Alcaraz stracił tylko dwa gemy i ekspresowo zameldował się w 3. rundzie w Miami
Carlos Alcaraz po triumfie w Indian Wells teraz zmierza w stronę zwycięstwa na kortach w Miami. Hiszpan rozpoczął tę drogę od wygranej z Argentyńczykiem Facundo Bagnisem 6:0; 6:2.
Alcaraz w pierwszym secie po prostu nie dał żadnych szans rywalowi. Nie stracił żadnego punktu przy swoim serwisie, a Bagnis przy własnym podaniu zdołał ugrać zaledwie siedem oczek.
Drugi set rozpoczął się od przełamania i Alcaraz prowadził już 2:0. Po wygraniu ośmiu gemów z rzędu przez Hiszpana w końcu do głosu doszedł Argentyńczyk.

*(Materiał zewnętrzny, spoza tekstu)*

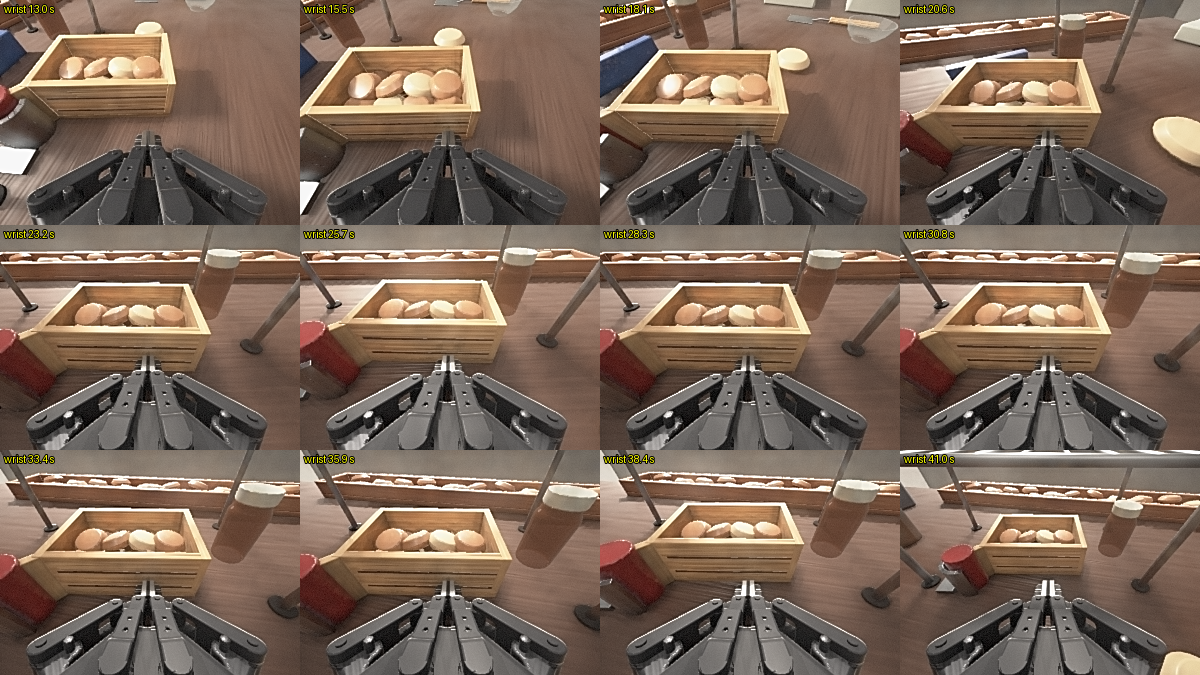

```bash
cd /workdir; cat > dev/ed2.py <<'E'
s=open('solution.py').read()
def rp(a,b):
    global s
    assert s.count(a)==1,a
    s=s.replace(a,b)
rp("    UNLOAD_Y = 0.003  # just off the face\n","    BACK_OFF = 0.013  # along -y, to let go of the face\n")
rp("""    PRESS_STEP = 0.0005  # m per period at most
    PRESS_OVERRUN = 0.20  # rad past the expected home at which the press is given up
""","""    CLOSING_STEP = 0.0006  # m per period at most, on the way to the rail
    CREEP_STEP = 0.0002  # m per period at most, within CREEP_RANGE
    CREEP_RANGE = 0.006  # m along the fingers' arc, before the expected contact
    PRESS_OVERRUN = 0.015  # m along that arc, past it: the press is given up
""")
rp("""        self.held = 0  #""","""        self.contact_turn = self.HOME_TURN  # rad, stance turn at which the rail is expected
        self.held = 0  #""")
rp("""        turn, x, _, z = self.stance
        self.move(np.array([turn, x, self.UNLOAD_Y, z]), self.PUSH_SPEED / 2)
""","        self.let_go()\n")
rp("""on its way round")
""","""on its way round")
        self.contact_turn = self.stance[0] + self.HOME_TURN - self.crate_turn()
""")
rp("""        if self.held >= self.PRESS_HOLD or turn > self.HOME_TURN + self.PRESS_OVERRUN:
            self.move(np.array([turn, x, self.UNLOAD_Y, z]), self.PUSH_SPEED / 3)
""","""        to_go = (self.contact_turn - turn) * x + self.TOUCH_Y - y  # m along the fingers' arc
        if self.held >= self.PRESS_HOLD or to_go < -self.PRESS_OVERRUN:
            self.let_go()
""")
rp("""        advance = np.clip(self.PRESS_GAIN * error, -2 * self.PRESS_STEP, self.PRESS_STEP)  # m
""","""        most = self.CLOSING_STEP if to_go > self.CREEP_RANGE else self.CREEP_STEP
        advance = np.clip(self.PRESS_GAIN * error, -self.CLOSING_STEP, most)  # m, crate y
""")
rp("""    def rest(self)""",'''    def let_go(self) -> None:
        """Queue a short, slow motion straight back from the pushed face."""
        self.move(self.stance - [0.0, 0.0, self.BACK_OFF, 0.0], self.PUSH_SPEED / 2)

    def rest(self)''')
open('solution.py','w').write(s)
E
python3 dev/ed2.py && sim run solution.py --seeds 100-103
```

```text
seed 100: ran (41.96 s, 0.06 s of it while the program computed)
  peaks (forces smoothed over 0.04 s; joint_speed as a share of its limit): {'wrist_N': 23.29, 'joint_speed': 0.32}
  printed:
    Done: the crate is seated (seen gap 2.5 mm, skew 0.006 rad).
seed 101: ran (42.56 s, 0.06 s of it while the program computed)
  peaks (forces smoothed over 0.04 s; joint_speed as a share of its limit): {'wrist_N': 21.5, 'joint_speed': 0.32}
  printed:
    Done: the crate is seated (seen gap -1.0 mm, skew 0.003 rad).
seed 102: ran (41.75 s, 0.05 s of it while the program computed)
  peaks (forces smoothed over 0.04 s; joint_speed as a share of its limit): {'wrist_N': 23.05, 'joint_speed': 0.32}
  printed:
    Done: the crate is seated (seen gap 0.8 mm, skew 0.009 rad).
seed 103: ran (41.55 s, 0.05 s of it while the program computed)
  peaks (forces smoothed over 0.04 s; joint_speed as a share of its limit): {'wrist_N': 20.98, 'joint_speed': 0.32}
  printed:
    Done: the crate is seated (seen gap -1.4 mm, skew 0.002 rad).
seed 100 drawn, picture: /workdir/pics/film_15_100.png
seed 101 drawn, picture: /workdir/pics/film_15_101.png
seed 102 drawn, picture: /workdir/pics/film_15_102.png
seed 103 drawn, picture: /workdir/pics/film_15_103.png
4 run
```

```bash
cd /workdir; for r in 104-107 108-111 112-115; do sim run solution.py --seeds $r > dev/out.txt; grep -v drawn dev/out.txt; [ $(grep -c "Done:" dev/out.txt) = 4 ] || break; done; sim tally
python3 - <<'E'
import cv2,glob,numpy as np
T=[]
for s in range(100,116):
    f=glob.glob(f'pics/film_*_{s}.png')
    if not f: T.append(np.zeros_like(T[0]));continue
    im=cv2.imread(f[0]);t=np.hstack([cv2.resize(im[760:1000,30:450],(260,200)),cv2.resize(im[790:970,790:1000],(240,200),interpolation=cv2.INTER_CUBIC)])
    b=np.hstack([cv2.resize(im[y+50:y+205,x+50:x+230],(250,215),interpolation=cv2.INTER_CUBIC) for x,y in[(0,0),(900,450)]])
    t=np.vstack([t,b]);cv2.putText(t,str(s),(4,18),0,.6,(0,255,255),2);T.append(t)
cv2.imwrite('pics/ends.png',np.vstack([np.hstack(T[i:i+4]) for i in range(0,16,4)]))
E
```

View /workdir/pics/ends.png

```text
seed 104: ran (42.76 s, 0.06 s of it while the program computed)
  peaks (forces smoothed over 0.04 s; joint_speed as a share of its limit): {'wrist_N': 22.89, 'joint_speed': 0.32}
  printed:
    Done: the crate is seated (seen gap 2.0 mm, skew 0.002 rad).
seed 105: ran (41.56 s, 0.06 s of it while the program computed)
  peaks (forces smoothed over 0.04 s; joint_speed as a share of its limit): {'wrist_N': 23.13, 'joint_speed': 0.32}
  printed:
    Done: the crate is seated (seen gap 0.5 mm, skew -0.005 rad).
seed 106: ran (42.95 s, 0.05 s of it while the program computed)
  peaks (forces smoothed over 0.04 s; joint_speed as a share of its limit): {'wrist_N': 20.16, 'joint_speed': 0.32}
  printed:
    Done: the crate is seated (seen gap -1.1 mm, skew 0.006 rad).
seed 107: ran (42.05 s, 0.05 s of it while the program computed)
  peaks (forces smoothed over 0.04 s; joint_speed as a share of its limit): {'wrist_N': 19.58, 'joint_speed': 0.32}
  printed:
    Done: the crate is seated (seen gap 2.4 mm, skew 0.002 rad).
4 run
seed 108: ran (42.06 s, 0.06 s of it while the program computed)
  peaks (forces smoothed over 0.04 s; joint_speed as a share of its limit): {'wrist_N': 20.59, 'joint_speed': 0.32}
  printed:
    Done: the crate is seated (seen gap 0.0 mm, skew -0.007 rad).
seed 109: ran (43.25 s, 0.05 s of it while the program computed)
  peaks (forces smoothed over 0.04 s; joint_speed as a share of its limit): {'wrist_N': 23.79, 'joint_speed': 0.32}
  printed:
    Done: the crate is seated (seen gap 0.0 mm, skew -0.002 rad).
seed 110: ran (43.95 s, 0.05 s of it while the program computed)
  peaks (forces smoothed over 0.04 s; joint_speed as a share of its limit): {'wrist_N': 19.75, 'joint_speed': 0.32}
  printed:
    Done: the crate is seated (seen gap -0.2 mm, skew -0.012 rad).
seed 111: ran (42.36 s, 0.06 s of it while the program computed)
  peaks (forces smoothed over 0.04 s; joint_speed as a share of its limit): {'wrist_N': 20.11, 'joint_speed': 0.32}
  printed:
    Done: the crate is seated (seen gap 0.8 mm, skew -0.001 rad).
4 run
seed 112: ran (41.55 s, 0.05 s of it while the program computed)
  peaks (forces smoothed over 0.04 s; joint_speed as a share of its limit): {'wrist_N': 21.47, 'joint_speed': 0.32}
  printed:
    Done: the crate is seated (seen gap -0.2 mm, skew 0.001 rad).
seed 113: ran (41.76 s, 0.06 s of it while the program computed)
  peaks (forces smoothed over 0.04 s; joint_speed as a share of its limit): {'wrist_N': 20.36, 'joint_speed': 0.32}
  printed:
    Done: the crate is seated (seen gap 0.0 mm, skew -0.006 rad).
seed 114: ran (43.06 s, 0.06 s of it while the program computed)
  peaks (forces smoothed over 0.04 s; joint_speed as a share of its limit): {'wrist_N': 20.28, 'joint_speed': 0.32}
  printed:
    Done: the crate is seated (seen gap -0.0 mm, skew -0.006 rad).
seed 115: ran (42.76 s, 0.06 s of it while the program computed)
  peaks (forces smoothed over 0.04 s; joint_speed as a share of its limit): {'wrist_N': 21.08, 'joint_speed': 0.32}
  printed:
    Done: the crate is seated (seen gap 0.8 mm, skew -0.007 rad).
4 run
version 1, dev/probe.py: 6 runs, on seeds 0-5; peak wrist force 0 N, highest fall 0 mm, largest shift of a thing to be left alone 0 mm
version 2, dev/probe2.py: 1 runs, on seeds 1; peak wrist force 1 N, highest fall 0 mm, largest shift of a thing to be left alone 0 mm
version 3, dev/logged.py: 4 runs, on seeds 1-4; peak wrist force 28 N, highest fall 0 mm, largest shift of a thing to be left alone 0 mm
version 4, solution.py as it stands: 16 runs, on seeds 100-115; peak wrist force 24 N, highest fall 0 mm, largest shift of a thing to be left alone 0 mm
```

Bagnis wygrał najpierw swoje podanie, a następnie przełamał do zera lidera rankingu ATP. Był to jednak jego jedyny zryw w meczu. Od stanu 2:2 ponownie dominował Alcaraz, wygrał cztery gemy z rzędu i cały mecz 6:0; 6:2.
Kolejnym rywalem Hiszpana będzie Dusan Lajović. Serb w tym roku nie ma szczęścia i już po raz trzeci zmierzy się z Alcarazem. Dwa poprzednie starcie kończyły się wygraną lidera rankingu ATP bez straty seta. Alcaraz broni tytułu wywalczonego w Miami rok temu.